Market Performance and Derivatives Activity
Shiba Inu experienced a significant decline on Monday, losing over 6% in a single day. This downturn extended a four-session streak of weakness that began late Friday. The slide occurred shortly after the token attempted to rally towards the $0.00000913 region but encountered substantial resistance. Sellers quickly gained control, leading to liquidations across derivatives markets.
In the past 24 hours, more than $263,000 in long positions were liquidated, contrasting with only $9,640 in short liquidations. This data indicates that selling pressure is currently stronger than buying interest, reinforcing the downtrend as long position holders move to open short positions to mitigate further losses.

Despite the price drop, trading activity showed an increase. According to CoinMarketCap, SHIB’s 24-hour trading volume rose by more than 51%, reaching approximately $125 million. While such a spike typically suggests renewed interest, in this instance, the majority of this activity was driven by distribution rather than accumulation, contributing to the ongoing downward pressure.
This market behavior aligns with the broader cautious sentiment in the cryptocurrency market. With momentum waning and traders exhibiting apprehension, the focus now shifts to whether this decline represents a temporary pullback or the beginning of a more significant deterioration.
Technical Analysis: SHIB Trades Below Major Moving Averages
From a technical perspective, the trend remains decidedly downward. SHIB is currently trading below its 20-day, 50-day, 100-day, and 200-day moving averages, all of which are positioned above the price and are trending lower. This configuration confirms sustained weakness and suggests that buyers have not been able to mount a meaningful challenge on either short-term or long-term timeframes.
Furthermore, the price is trading within a descending broadening wedge pattern. This pattern typically signals a reversal only after a clear breakout occurs. For now, the token remains confined between the diverging trendlines, with widening volatility.

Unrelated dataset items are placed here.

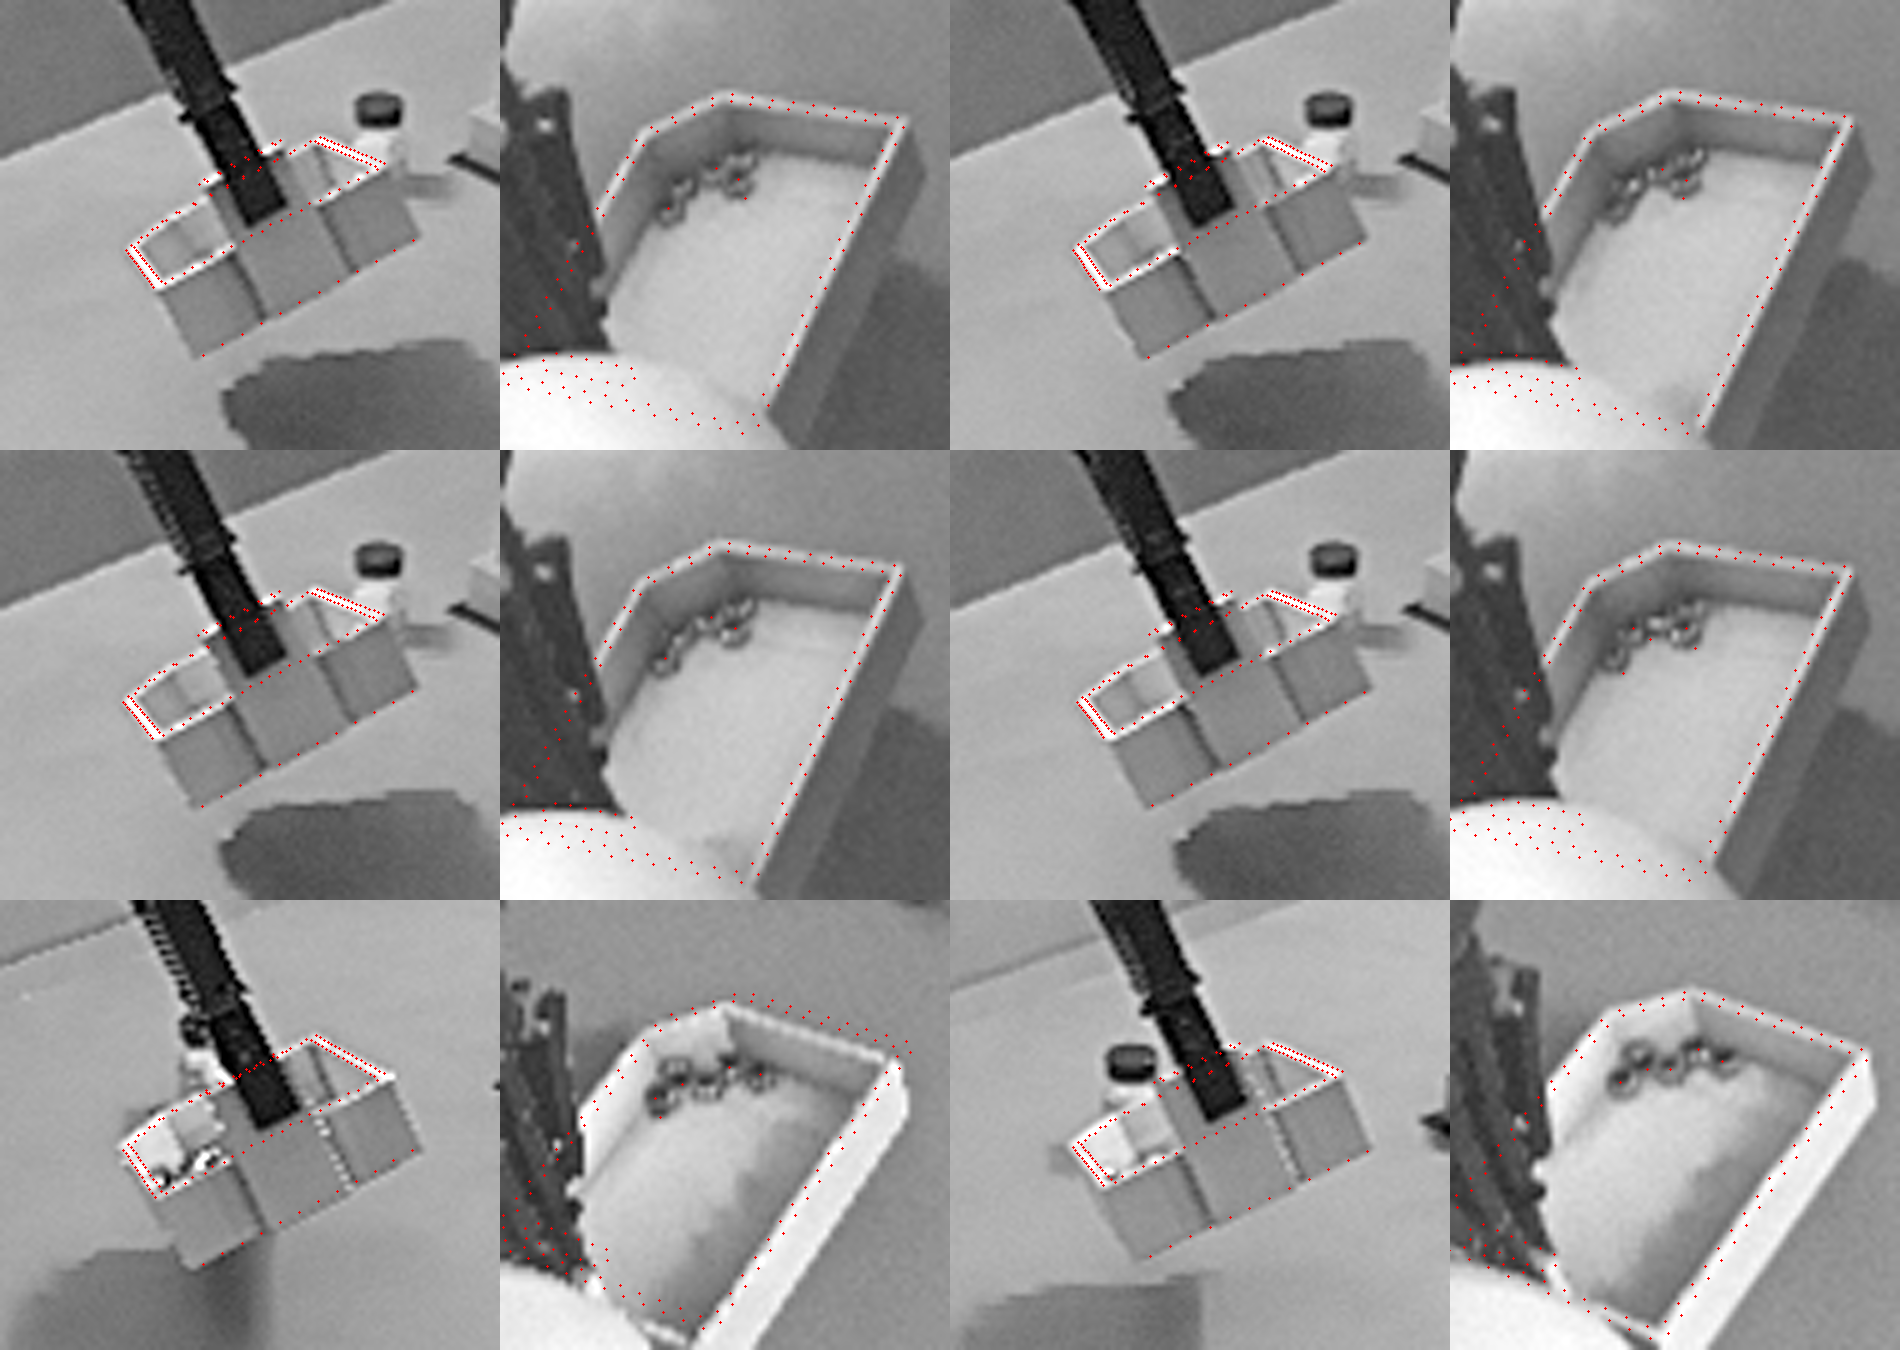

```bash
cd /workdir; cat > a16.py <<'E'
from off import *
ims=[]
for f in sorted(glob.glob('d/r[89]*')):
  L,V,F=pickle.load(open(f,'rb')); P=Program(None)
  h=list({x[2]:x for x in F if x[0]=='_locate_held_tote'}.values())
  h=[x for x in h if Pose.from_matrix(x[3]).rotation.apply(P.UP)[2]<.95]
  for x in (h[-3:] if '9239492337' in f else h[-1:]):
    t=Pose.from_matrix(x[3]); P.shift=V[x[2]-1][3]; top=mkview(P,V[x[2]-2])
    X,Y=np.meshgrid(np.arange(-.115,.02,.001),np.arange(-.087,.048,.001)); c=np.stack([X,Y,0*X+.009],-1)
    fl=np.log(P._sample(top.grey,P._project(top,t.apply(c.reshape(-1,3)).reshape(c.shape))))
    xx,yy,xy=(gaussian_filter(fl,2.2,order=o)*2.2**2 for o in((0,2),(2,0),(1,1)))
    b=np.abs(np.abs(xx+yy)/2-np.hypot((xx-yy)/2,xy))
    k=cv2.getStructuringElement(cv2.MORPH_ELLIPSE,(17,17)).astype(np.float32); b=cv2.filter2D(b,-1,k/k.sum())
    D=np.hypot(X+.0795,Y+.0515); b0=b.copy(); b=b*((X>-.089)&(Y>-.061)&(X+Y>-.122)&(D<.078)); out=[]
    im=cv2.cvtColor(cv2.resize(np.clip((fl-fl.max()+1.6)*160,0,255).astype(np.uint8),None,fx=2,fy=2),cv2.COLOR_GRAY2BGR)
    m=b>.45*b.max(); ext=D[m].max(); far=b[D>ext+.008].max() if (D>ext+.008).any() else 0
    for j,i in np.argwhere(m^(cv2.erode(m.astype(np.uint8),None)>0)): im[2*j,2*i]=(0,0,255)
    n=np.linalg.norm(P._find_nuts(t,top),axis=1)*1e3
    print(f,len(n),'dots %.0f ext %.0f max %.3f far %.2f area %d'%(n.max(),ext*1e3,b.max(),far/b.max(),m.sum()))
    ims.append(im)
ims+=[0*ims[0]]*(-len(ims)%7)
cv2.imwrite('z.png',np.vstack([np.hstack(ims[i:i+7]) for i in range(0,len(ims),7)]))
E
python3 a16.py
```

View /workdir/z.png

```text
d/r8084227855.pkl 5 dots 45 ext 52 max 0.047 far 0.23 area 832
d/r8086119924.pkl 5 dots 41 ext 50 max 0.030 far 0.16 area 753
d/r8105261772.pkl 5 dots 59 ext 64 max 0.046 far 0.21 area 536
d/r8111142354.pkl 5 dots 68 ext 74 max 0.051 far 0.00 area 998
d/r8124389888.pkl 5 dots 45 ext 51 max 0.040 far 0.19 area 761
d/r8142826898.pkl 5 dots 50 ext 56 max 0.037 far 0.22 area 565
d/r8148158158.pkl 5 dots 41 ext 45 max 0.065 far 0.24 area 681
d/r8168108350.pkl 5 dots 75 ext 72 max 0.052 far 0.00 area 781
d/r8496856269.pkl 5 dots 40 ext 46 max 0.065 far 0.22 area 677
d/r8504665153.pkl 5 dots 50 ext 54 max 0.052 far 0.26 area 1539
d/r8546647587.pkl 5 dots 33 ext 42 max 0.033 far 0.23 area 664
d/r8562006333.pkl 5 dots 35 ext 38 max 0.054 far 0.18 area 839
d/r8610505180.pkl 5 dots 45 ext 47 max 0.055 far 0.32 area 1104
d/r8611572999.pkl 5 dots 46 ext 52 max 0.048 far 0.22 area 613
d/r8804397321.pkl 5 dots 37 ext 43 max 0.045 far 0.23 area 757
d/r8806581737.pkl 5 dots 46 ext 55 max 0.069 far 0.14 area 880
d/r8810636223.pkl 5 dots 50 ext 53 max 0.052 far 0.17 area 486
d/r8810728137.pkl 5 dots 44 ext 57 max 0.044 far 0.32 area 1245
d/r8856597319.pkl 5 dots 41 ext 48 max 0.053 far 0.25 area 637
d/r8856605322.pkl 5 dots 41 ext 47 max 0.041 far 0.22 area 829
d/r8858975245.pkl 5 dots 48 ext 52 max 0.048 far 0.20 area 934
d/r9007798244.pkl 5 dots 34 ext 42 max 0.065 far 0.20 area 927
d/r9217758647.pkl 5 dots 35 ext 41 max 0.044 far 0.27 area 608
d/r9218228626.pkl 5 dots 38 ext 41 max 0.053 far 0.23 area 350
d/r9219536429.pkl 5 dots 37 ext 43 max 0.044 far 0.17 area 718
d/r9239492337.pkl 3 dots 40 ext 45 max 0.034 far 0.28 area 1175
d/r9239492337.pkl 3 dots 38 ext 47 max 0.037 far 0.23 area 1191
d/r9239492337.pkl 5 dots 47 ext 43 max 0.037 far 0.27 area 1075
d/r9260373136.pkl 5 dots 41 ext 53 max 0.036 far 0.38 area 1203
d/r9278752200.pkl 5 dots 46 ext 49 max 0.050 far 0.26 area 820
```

Should selling pressure persist, a decline towards the lower boundary of the wedge is probable, a level where the price has historically shown a reaction. Momentum indicators echo this bearish outlook. The Relative Strength Index (RSI) is hovering near 37, still some distance from the oversold threshold of 30. This indicates that sellers continue to dictate market movement, and buyers have not yet demonstrated sufficient strength to shift market sentiment.
On-Chain Activity Reflects Fading Confidence
Analysis of on-chain and derivatives data suggests that confidence in SHIB is continuing to decline. The 11% decrease in open interest over the last day signifies a reduction in active positions as traders close out their exposures.
A declining open interest concurrent with a falling price typically implies that the market is dominated by participants exiting their positions rather than those hedging or adding to them. This sentiment strongly suggests a lack of faith in SHIB’s near-term price recovery.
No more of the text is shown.